Umpatan-umpatan Shanin teredam saat Gabriel menutup pintu kamarnya. Lelaki itu terkekeh ringan. Dia suka mengerjai Shanin, karena dengan begitu gadis itu tidak pendiam lagi. Cukup dua tahun lalu yang menjadi keruntuhan dunianya, saat melihat Shanin terbujur di rumah sakit dengan luka lebam dimana-mana dan pernyataan lumpuh yang terasa merobek jantungnya. Dan cukup enam bulan Shanin diam seperti mayat hidup tanpa pernah mengatakan apapun karena tragedi itu. Sekarang perlahan, semuanya berangsur membaik meski tidak sebaik dulu. Meski Shanin harus menjalani terapi seminggu dua kali untuk kesembuhannya, meski Shanin harus putus sekolah dan terpaksa home schooling. Setidaknya gadis itu berbicara. Setidaknya Shanin sudah bisa galak seperti dulu.
Gabriel meletakkan kotak pizza itu di nakas. Ia melempar jaket hitamnya asal dan langsung menjatuhkan tubuhnya yang lelah ke tempat tidur. Pemuda itu memejam beberapa saat sebelum tangannya mengambil ponsel di saku celana dan mulai mengecek notifikasi.

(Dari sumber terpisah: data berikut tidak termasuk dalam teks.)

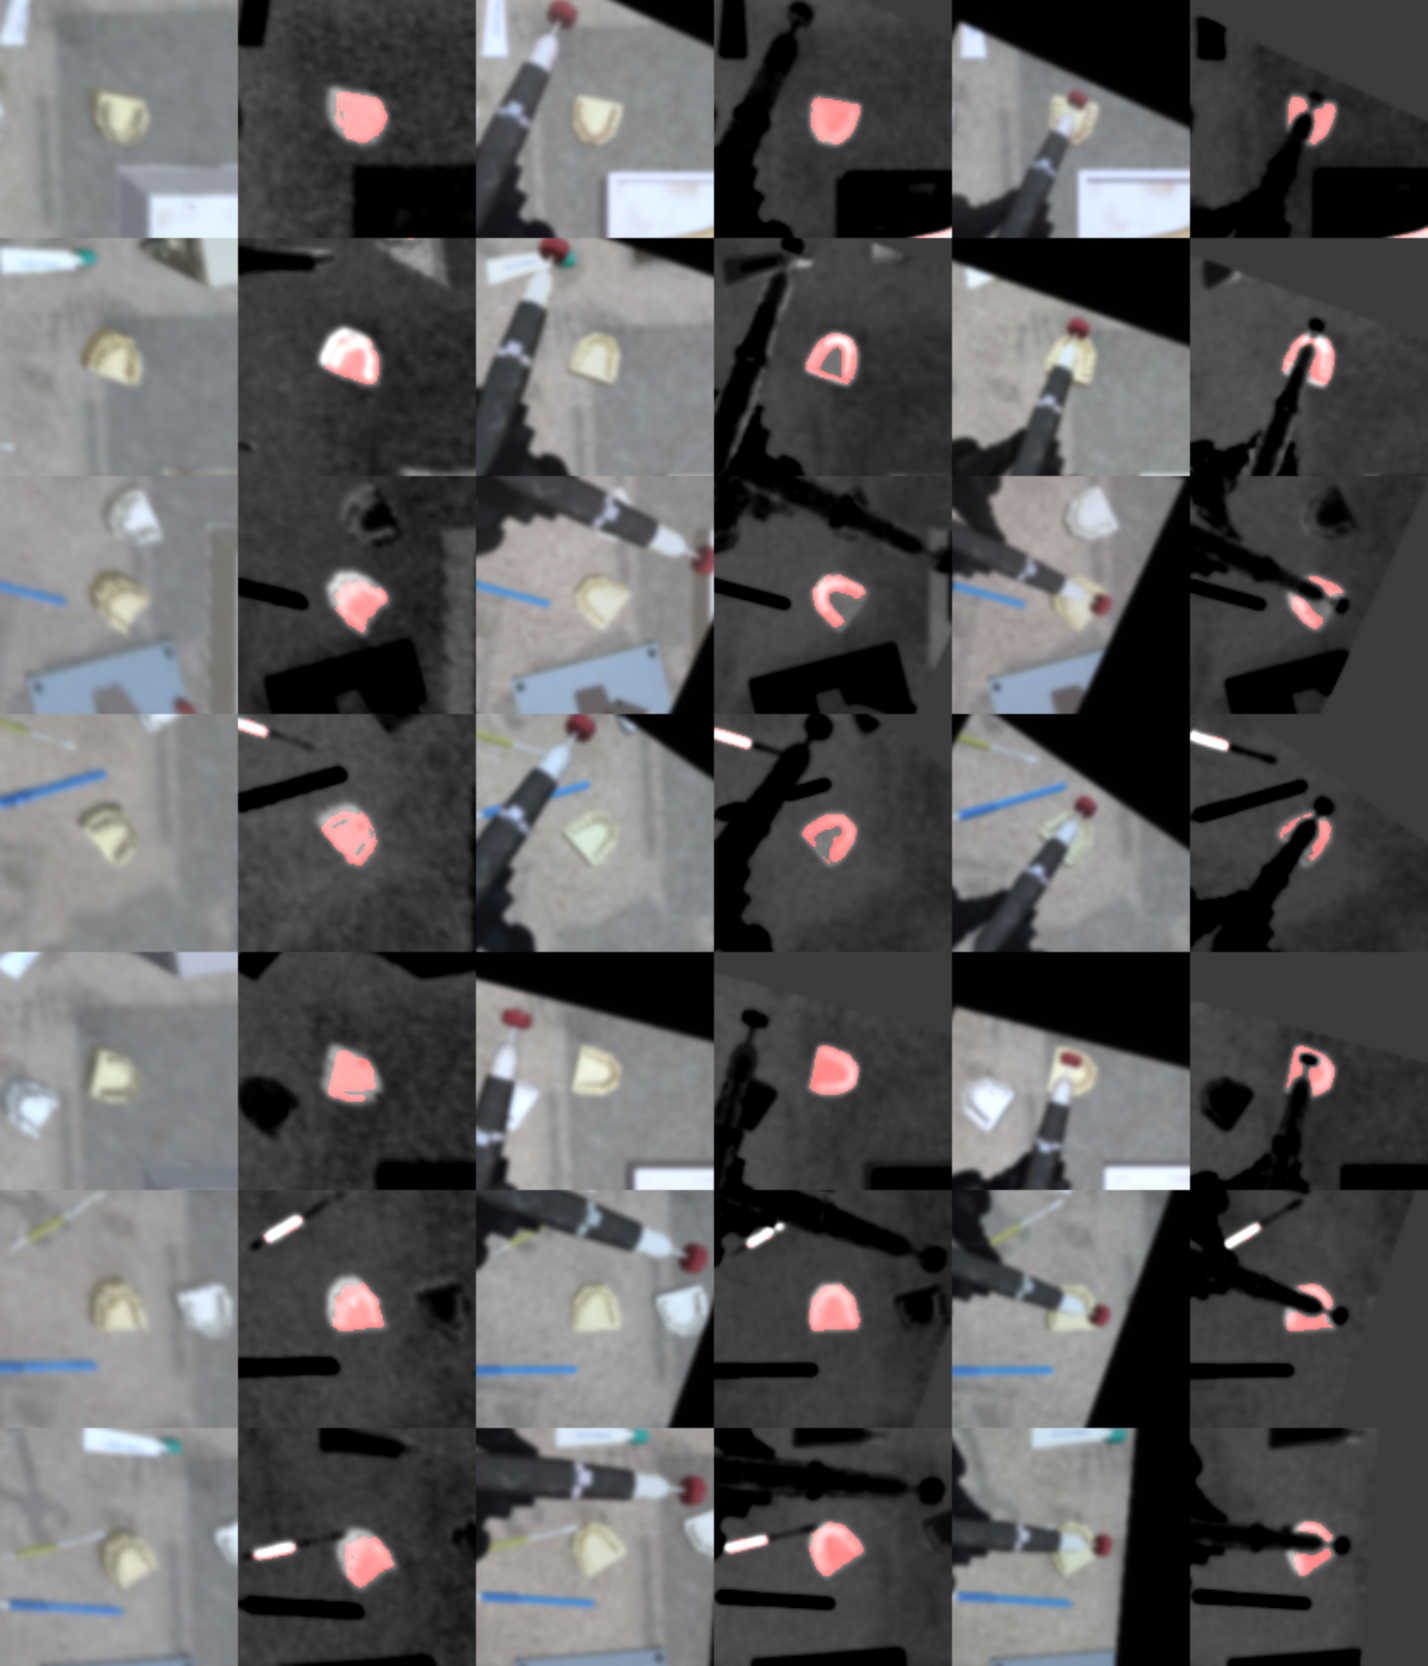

Tidak ada notifikasi penting selain ramainya grup Rajawali yang sengaja ia bisukan. Gabriel tidak berminat membukanya. Ia memilih membuka roomchat Kaella. Pesan terakhirnya berhenti di Tunggu bentar yang ia kirimkan tadi sore sebelum nekat datang ke rumah cewek itu, tempat dimana Haidar juga bernaung di dalamnya.
Sesaat Gabriel memandangi nama Kaella di kontaknya, merasa lucu. Ini seperti takdir, tetapi bukan takdir baik.
Layar ponselnya berubah menjadi tampilan panggilan masuk. Dari nomor asing.
"ANJING LO!"
Belum ada dua detik ia terima panggilan itu, makian langsung menyentak dari seberang sana. Gabriel tersenyum miring saat mengenali suara itu.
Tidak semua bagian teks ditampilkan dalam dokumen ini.